Figure 10.

FIM5 Bundles and Stabilizes Actin Filaments.

(A) A low-speed cosedimentation assay was employed to assess the actin bundling activity of FIM5. Lanes 1 and 2 contain actin alone, lanes 3 and 4 contain actin +1 μM FIM1, and lanes 5 and 6 contain actin + 1 μM FIM5. S, supernatant; P, pellet.
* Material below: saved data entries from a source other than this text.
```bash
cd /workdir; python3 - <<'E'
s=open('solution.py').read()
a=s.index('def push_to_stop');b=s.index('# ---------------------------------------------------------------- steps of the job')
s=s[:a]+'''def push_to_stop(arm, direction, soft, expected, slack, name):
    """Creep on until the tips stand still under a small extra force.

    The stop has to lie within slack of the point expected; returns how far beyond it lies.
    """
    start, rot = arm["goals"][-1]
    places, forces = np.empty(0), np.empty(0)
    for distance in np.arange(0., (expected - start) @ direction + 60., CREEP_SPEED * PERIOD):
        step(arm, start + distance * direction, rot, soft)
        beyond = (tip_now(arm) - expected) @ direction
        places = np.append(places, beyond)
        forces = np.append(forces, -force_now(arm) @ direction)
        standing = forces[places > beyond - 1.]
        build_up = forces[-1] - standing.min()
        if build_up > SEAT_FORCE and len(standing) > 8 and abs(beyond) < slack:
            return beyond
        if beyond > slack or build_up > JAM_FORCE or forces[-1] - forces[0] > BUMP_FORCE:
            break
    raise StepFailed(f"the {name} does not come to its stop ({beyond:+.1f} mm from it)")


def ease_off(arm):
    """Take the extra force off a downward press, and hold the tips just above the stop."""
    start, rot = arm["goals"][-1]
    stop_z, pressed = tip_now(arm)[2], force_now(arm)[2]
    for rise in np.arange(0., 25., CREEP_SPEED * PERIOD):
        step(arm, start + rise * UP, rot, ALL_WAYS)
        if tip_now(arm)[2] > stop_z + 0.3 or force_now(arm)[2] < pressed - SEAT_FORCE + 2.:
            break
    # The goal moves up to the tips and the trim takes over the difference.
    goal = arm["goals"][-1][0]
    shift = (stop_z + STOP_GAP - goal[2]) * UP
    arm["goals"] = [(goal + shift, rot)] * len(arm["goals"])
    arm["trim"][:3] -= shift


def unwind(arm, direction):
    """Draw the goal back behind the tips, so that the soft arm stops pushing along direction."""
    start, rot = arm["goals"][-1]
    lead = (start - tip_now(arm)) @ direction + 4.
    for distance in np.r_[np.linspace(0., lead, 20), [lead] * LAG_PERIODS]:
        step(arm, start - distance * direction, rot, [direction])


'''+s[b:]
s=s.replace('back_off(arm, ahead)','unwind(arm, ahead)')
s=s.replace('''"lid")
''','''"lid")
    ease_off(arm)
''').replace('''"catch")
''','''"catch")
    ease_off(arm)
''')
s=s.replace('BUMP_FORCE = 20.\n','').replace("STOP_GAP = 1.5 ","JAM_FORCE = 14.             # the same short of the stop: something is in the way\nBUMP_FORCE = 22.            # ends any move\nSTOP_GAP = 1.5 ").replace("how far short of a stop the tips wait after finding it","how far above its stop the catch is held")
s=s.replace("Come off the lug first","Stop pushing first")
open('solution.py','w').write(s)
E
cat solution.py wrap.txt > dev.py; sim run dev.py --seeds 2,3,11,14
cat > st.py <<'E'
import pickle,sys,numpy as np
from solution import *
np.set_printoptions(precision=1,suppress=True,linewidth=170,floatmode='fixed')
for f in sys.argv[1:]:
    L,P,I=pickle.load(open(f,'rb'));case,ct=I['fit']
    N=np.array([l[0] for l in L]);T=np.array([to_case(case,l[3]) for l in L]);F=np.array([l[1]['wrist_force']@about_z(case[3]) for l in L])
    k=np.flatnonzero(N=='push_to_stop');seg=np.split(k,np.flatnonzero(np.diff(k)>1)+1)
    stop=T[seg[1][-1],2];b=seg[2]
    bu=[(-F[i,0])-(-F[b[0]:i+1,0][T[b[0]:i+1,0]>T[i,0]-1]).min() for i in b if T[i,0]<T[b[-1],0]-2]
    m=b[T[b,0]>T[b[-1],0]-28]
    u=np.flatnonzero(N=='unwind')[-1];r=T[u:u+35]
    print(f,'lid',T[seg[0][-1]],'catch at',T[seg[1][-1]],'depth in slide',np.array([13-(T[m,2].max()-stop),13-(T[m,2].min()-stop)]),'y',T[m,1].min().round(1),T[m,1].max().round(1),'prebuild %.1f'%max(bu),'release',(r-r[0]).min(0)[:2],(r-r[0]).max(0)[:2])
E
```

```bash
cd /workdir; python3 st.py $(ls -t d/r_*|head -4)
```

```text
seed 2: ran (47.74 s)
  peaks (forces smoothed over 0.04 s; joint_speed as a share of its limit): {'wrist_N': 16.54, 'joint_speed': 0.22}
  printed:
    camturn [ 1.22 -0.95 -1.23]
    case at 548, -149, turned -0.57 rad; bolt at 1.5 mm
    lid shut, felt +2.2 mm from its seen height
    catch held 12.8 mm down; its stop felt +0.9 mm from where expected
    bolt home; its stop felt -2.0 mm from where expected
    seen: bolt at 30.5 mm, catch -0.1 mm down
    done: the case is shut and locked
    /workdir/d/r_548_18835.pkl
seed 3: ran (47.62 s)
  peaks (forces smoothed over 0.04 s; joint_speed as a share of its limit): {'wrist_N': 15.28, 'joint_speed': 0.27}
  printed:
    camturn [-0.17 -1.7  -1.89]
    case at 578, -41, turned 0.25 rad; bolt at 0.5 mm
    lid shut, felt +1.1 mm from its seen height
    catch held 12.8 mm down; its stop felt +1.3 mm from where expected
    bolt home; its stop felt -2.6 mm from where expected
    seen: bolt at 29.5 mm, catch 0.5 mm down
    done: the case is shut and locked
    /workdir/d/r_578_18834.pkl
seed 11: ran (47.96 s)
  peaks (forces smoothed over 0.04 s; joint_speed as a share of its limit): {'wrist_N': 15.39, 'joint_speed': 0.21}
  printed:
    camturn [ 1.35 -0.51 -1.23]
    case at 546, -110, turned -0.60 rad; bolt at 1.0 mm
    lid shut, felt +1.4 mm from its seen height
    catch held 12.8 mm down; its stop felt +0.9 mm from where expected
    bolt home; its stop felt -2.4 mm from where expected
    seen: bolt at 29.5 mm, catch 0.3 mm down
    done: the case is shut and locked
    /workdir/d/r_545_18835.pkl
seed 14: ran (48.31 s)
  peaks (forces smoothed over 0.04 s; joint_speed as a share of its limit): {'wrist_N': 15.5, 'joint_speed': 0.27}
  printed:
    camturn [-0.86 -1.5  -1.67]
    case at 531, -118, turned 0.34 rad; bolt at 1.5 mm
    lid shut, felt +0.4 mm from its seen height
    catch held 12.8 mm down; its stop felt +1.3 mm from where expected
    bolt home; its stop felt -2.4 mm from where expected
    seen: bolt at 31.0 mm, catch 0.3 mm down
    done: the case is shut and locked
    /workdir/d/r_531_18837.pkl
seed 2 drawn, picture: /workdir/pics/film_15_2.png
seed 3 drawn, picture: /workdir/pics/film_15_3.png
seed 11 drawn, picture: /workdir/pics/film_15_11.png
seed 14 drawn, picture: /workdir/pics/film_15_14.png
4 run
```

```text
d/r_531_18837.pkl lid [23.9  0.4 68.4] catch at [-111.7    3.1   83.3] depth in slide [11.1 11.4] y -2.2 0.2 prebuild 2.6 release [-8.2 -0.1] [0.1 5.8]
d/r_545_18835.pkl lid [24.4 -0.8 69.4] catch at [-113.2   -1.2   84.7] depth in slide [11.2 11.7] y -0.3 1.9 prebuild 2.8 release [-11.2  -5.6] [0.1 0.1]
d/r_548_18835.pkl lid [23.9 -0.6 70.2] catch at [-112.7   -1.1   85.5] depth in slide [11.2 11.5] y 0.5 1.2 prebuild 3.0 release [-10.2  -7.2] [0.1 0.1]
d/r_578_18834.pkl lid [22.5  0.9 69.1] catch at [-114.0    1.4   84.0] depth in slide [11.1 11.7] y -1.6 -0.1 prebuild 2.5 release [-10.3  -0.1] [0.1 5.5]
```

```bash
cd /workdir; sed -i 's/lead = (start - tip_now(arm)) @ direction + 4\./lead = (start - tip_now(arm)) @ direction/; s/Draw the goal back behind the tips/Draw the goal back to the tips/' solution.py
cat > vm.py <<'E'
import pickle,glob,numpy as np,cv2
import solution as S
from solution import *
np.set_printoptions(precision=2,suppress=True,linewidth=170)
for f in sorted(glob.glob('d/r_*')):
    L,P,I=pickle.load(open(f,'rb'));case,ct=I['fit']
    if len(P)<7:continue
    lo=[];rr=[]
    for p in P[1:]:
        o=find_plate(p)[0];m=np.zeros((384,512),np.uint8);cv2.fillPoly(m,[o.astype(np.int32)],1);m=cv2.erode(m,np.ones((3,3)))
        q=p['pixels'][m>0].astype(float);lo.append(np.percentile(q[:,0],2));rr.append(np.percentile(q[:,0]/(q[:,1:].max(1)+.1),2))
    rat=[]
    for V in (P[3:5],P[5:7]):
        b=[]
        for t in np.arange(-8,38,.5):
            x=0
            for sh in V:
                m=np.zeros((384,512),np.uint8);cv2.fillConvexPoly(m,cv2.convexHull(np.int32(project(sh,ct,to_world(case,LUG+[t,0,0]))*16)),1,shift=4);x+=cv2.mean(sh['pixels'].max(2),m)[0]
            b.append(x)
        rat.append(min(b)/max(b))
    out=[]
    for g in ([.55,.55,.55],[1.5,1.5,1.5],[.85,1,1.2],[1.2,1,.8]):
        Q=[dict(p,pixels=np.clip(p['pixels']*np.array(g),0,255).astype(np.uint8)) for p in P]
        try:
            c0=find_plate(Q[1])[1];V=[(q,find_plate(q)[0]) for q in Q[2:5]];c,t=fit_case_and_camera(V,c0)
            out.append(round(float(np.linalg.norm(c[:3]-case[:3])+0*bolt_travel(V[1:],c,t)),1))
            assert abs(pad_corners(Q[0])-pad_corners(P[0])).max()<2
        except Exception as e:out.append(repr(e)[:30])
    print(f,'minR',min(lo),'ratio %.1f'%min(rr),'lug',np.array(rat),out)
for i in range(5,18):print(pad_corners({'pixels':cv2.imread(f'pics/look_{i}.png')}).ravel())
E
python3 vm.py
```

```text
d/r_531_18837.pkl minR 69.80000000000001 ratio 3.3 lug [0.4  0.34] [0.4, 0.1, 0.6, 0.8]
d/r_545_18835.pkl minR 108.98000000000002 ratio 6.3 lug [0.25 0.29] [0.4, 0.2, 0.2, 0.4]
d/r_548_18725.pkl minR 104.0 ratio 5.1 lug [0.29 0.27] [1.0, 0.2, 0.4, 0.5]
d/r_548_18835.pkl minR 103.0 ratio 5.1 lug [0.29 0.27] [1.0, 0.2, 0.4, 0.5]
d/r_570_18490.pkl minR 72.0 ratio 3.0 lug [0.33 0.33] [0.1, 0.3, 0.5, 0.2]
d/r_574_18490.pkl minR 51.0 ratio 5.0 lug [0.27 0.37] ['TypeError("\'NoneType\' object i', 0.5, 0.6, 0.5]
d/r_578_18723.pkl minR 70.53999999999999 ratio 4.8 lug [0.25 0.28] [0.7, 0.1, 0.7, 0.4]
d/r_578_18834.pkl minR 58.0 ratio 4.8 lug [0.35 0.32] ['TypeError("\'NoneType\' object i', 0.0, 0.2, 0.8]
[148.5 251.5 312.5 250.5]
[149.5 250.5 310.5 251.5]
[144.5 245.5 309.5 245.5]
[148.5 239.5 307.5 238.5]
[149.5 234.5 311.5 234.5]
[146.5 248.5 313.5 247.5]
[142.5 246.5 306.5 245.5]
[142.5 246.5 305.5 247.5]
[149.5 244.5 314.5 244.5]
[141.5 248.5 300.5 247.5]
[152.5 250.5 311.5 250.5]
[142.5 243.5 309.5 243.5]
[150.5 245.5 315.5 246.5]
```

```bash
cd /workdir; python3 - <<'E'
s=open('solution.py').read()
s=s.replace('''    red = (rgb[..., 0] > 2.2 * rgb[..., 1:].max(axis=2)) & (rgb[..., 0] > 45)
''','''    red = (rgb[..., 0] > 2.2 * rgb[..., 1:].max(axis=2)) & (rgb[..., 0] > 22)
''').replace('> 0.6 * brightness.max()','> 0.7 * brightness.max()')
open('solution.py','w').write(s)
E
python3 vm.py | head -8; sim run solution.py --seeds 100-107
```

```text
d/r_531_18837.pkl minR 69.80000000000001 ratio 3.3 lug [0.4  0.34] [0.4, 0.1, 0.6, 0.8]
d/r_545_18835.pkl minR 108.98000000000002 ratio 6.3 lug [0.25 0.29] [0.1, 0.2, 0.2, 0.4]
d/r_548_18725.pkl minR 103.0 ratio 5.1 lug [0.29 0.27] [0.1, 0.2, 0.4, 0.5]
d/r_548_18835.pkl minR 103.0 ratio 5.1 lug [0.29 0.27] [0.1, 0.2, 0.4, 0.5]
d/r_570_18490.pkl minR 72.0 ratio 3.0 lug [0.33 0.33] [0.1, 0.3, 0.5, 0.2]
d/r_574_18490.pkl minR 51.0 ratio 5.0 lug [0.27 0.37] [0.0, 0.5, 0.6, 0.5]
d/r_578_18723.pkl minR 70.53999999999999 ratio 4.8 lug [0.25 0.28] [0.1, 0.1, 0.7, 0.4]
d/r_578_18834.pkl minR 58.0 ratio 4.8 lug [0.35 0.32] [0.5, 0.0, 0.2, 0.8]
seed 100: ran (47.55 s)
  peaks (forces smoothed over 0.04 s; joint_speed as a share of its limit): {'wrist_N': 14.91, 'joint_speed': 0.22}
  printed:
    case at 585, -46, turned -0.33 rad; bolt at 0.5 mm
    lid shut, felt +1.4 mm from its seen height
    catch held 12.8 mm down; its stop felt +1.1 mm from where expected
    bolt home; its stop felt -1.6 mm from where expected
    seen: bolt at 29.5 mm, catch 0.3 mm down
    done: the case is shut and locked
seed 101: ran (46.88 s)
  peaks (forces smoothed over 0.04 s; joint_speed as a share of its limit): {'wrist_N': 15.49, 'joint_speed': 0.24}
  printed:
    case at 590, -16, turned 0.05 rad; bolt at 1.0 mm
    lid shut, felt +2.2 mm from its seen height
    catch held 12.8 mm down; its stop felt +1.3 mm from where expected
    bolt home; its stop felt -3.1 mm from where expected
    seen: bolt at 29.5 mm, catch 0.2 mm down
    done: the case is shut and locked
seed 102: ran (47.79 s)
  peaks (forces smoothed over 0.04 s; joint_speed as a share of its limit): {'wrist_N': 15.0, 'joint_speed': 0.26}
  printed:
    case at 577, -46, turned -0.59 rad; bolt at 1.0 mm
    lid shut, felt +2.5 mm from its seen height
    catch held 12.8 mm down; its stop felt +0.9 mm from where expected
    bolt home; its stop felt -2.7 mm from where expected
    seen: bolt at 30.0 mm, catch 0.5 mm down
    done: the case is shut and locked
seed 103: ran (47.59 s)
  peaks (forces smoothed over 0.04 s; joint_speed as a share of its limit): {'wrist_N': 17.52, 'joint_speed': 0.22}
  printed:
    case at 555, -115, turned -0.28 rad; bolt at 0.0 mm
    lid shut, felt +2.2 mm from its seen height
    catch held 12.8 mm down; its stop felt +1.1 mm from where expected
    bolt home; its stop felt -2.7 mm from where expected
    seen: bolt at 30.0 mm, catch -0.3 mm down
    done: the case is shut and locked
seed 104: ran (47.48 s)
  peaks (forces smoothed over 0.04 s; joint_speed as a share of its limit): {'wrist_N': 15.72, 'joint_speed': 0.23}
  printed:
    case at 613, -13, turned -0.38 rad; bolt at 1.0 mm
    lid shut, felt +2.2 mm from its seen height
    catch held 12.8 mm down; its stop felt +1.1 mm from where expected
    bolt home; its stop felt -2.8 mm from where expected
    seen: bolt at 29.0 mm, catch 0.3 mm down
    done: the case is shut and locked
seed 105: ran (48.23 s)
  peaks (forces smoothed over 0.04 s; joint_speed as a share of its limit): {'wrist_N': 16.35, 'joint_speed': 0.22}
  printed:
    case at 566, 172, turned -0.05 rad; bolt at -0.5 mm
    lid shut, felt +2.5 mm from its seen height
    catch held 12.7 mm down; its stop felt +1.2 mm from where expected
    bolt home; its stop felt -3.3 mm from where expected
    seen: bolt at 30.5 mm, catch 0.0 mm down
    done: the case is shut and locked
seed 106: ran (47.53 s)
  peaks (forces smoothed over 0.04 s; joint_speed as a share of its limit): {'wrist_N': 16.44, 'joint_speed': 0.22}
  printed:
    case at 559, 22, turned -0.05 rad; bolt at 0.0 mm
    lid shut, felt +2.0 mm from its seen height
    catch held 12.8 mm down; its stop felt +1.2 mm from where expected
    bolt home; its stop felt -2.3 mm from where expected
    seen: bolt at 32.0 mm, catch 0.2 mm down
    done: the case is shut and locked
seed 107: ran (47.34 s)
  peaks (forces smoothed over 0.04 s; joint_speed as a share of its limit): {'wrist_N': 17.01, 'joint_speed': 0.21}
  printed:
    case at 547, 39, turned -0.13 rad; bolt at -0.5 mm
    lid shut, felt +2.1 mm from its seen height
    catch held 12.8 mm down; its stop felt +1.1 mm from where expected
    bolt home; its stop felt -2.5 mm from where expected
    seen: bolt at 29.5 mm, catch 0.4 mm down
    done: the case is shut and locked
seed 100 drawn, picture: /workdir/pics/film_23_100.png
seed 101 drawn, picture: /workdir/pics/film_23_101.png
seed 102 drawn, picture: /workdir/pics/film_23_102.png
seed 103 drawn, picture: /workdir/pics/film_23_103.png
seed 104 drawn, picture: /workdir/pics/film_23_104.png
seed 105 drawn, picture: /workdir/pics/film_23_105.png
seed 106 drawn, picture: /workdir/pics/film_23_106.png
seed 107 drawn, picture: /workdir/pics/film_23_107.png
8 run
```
(B) FIM5 bundles actin filaments in a calcium-insensitive manner. F-actin (3 μM) was incubated with 1 μM FIM5 in the presence of the indicated concentrations of free calcium. Graph shows the percentage of sedimented actin for each [Ca²⁺]_free value. Error bars represent ± se. Inset: SDS-PAGE gel showing the amount of actin in the supernatant and pellet in the presence of the indicated concentrations of Ca²⁺ after sedimentation at 13,600g for 30 min at 4°C.

(C) A light scattering assay was used to characterize the formation of higher-order actin structures induced by FIM5. The absorbance of the mixture was monitored at 400 nm after 3 μM preassembled actin filaments were incubated with the indicated concentrations of FIM5 (black) or FIM1 (gray) for 30 min at room temperature. Error bars represent ± se.

(D) to (F) Cross-linking of actin filaments was visualized directly by fluorescence microscopy for samples containing actin alone (D), actin + 1 μM FIM5 (E), and actin + 1 μM FIM1 (F). Bar = 5 μm.

(G) and (H) FIM5 and FIM1 inhibit dilution-mediated actin depolymerization. Graphs show representative results for the indicated concentrations of FIM5 (G) and FIM1 (H). a.u., arbitrary units.